ECLI:NL:RVS:2024:545
Raad van State
- Hoger beroep
- Rechtspraak.nl
Hoger beroep tegen beëindiging tijdelijke bescherming vreemdeling op grond van Richtlijn Tijdelijke Bescherming
In deze zaak heeft de Afdeling bestuursrechtspraak van de Raad van State op 12 februari 2024 uitspraak gedaan in het hoger beroep van een vreemdeling tegen een besluit van de staatssecretaris van Justitie en Veiligheid.

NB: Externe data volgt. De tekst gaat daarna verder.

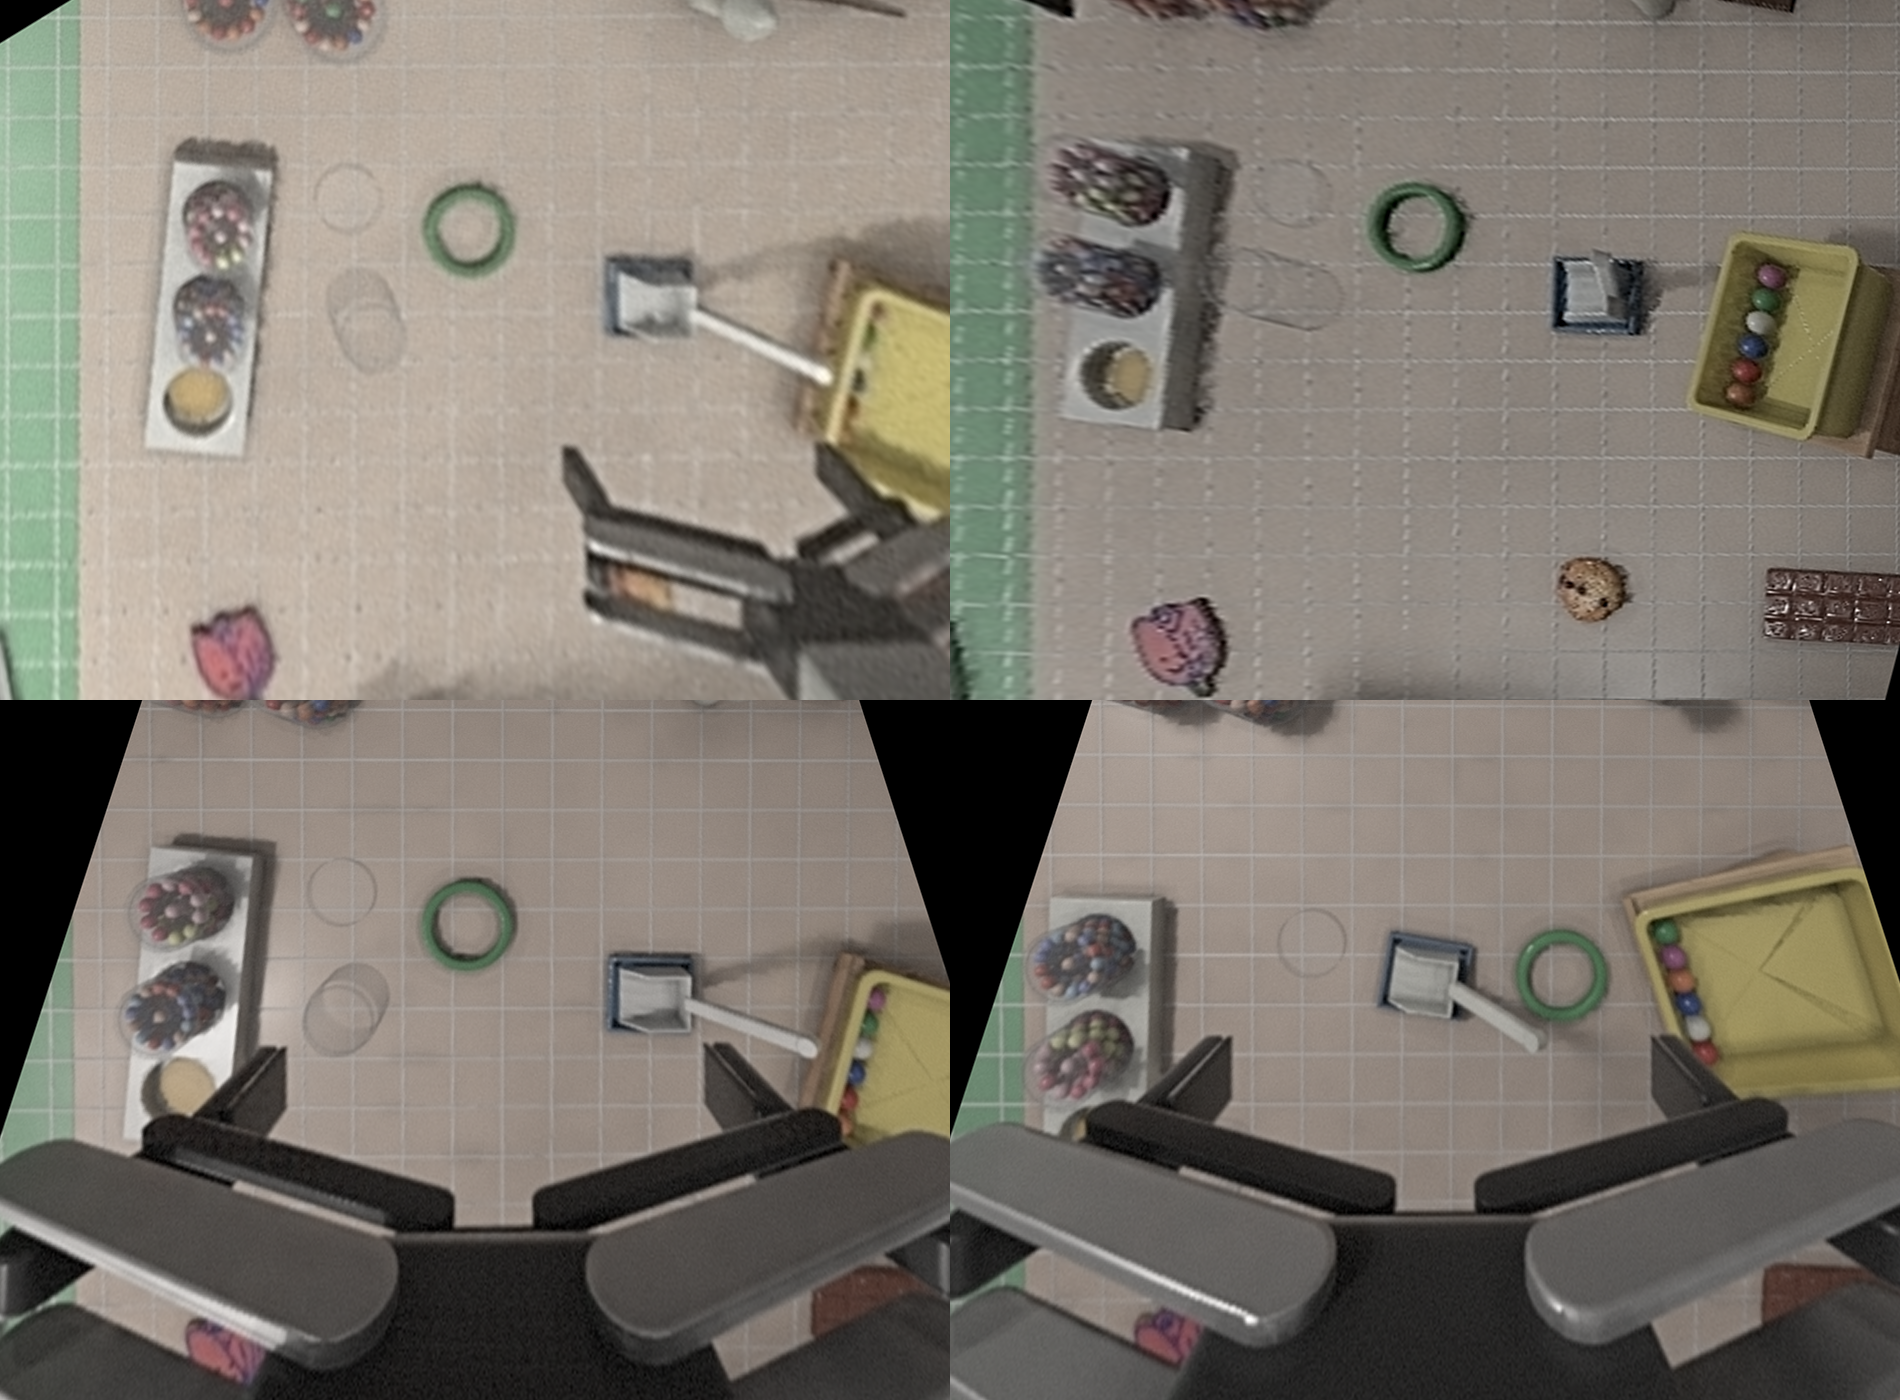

Het besluit, genomen op 31 augustus 2023, bepaalde dat het recht op bescherming van de vreemdeling op 4 september 2023 zou eindigen, gebaseerd op de Richtlijn Tijdelijke Bescherming (Richtlijn 2001/55/EG) en het daarop gebaseerde Uitvoeringsbesluit (EU) 2022/382 van 4 maart 2022. De rechtbank Den Haag had op 14 december 2023 het beroep van de vreemdeling ongegrond verklaard, waarop de vreemdeling hoger beroep instelde, vertegenwoordigd door mr. F.A. Broersma.
De Raad van State oordeelde dat de tijdelijke bescherming van derdelanders die rechtmatig verblijf hadden in Oekraïne en zich voor 19 juli 2022 in Nederland hadden ingeschreven, niet door de staatssecretaris kon worden beëindigd op de genoemde datum. De Afdeling stelde vast dat de tijdelijke bescherming van rechtswege eindigt op 4 maart 2024, en dat het aan de staatssecretaris is om te bepalen hoe hij dit aan de vreemdeling meedeelt. De uitspraak van de rechtbank werd vernietigd, het beroep werd gegrond verklaard en het besluit van 31 augustus 2023 werd vernietigd. Tevens werd de staatssecretaris veroordeeld tot vergoeding van de proceskosten van de vreemdeling, tot een bedrag van € 2.625,00, geheel toe te rekenen aan beroepsmatige rechtsbijstand.
Deze uitspraak benadrukt de bescherming die de Richtlijn Tijdelijke Bescherming biedt aan vreemdelingen en de verantwoordelijkheden van de staatssecretaris in het kader van deze richtlijn. De uitspraak is van belang voor de rechtspositie van vreemdelingen die onder deze richtlijn vallen en voor de toepassing van het bestuursrecht in vergelijkbare zaken.